University of Notre Dame
jvanness@nd.edu
www.justinvanness.com
My dissertation examines the micro and cultural processes enabling and constraining campaigns for social equality and cultural inclusion. Empirically, I draw on my in-depth ethnography with a social movement of religious minorities. This organization mobilizes for a range of causes including gender discrimination, preventing practices of female genital mutilation, and to “reclaim the swastika” as a peaceful religious symbol. By integrating theory from cultural sociology, microsociology, and cognitive social science, I create a framework for analyzing the situational conditions influencing the production and reception of protest events. I develop my dissertation in three main chapters. The first article integrates Goffmanian concepts and the dual process framework to explain how actors experience and resolve situations with emotionally conflicting meanings. The second chapter explains how the unequal distribution of attention structures interaction and the social organization of collective action.
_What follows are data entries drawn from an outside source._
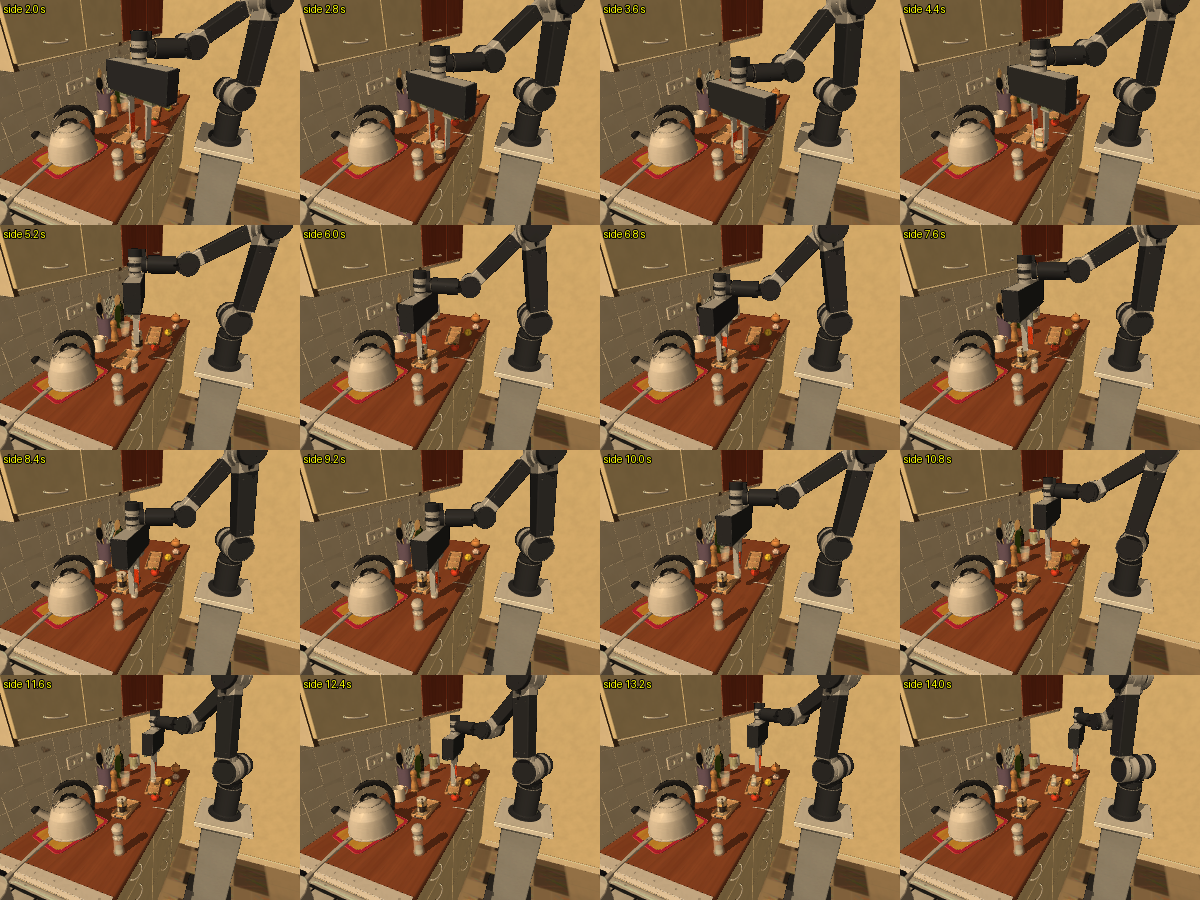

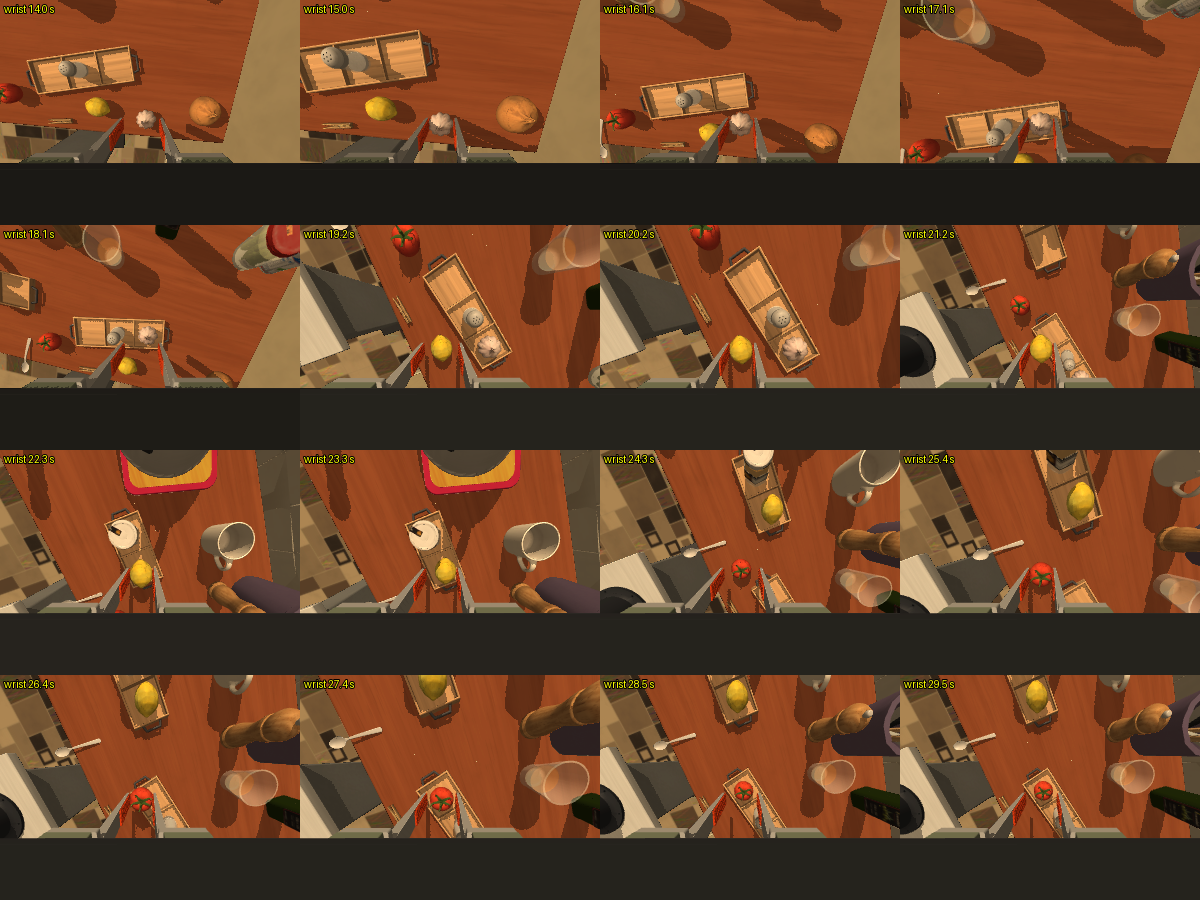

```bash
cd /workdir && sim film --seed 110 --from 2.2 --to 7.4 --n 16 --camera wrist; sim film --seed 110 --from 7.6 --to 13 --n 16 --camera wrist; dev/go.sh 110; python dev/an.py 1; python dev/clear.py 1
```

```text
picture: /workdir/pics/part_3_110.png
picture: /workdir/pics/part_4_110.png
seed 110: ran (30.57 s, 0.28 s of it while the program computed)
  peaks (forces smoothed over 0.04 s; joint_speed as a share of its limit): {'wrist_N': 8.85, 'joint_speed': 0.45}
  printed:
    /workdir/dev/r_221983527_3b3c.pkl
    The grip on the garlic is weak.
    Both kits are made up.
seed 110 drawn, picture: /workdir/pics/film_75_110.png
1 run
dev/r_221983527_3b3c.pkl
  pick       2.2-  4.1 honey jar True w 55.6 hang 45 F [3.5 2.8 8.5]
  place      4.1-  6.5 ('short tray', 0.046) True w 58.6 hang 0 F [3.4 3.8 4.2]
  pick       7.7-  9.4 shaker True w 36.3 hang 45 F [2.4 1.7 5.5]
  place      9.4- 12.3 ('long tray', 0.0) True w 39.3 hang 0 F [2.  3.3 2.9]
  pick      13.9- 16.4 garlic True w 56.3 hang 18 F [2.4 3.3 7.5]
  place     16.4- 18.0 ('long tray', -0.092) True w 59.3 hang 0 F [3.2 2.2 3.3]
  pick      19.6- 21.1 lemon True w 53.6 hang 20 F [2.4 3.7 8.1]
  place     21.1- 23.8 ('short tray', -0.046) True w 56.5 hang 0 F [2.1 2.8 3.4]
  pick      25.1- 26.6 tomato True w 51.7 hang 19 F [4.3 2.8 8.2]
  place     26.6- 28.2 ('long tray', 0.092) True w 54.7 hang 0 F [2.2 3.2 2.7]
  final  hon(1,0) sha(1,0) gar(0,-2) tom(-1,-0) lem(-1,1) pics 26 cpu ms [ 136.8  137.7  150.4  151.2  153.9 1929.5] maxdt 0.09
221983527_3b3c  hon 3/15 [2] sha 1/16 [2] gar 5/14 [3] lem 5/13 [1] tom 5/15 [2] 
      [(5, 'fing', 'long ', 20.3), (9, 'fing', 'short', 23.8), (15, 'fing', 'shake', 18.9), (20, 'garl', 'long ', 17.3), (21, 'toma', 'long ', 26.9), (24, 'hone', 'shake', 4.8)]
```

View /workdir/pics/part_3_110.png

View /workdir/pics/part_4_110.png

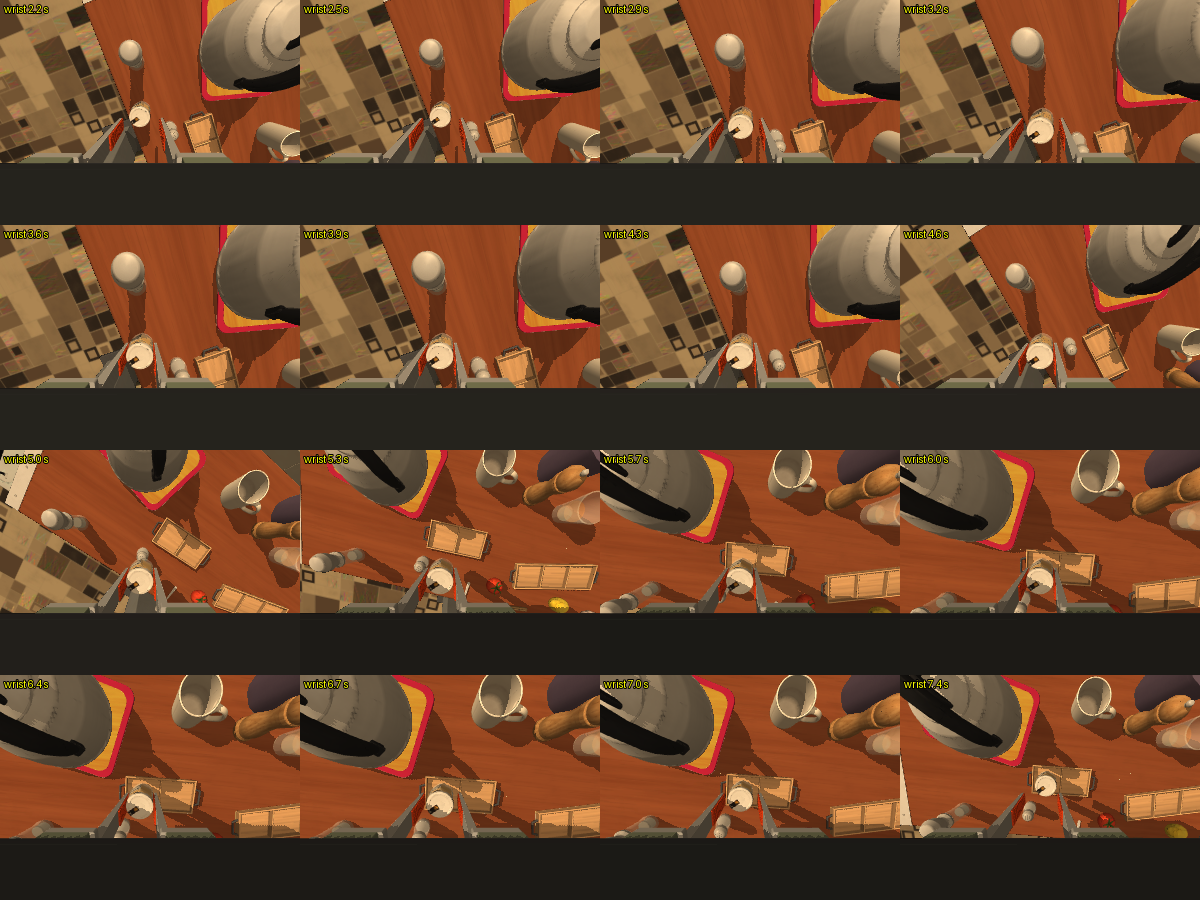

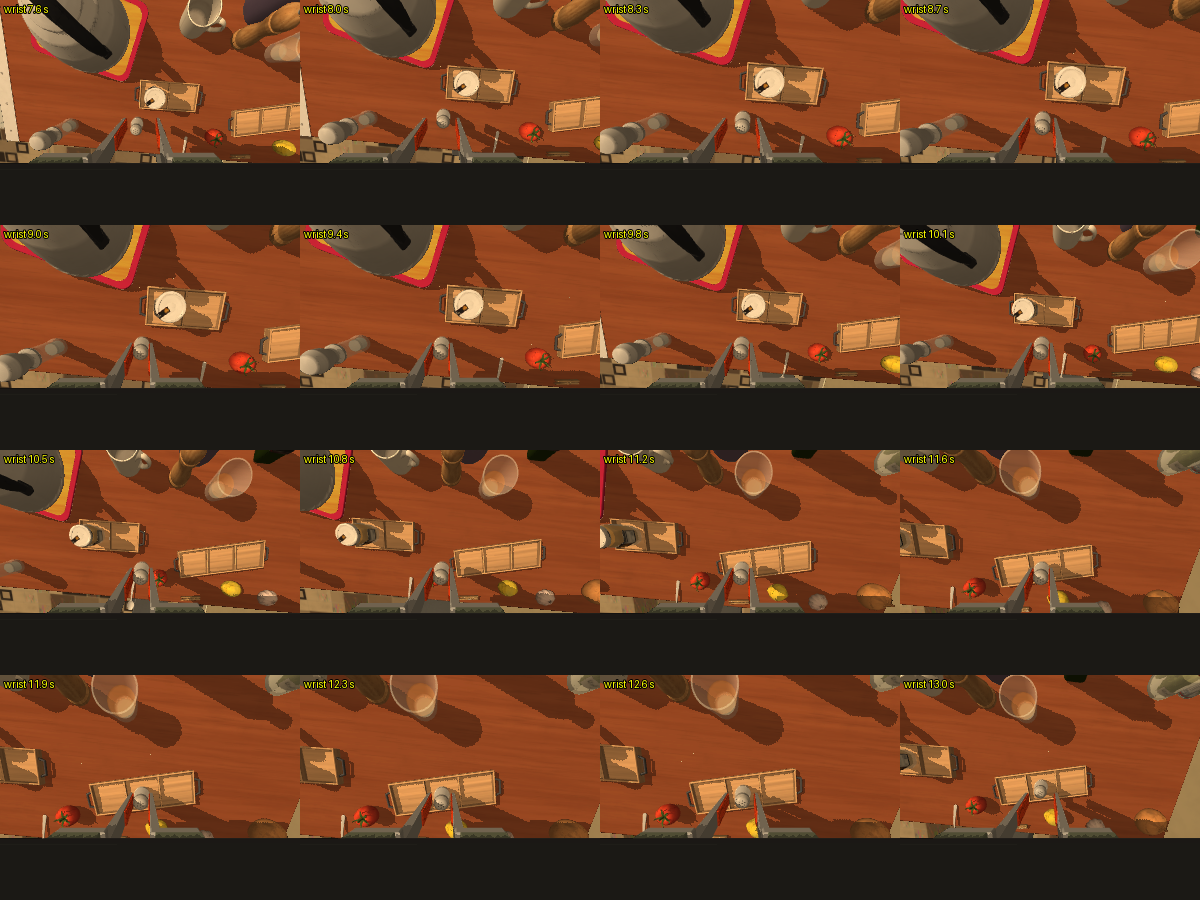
The third article uses embodied cognition to explain the mechanisms undergirding the situated of experience of shock, while explaining how shock becomes a mechanism enabling activists to use interaction for cultural change.

University of Toronto
lawrence.williams@mail.utoronto.ca
https://lawrencewilliams.academia.edu/.
In my dissertation, I address recent sociological debates about how culture shapes action. To do so, I re-construct the history through which recent debates emerged and analyze three sets of data: conversations between pedophiles on a public Web Forum; 39 secondary in-depth interviews with British seniors tasked to think about death and dying; and 32 in-depth interviews conducted with individuals living in the Toronto, Canada area who work in sales. By re-constructing the history of current debates, I demonstrate how the rejection of Parsons had the unintended consequence of leading sociologists to frame the internalization of cultural elements as unmediated by individuals’ broader identities. This tendency becomes most visible in recent uses of the dual-process model where individuals are framed as relying on shared schematic information that they seamlessly internalize through everyday experience. In my data analysis, however, I find that individuals demonstrate great – yet patterned – variation in the extent to which they understand and mobilize such information. I draw on recent developments in the study of intuition to make sense of this finding.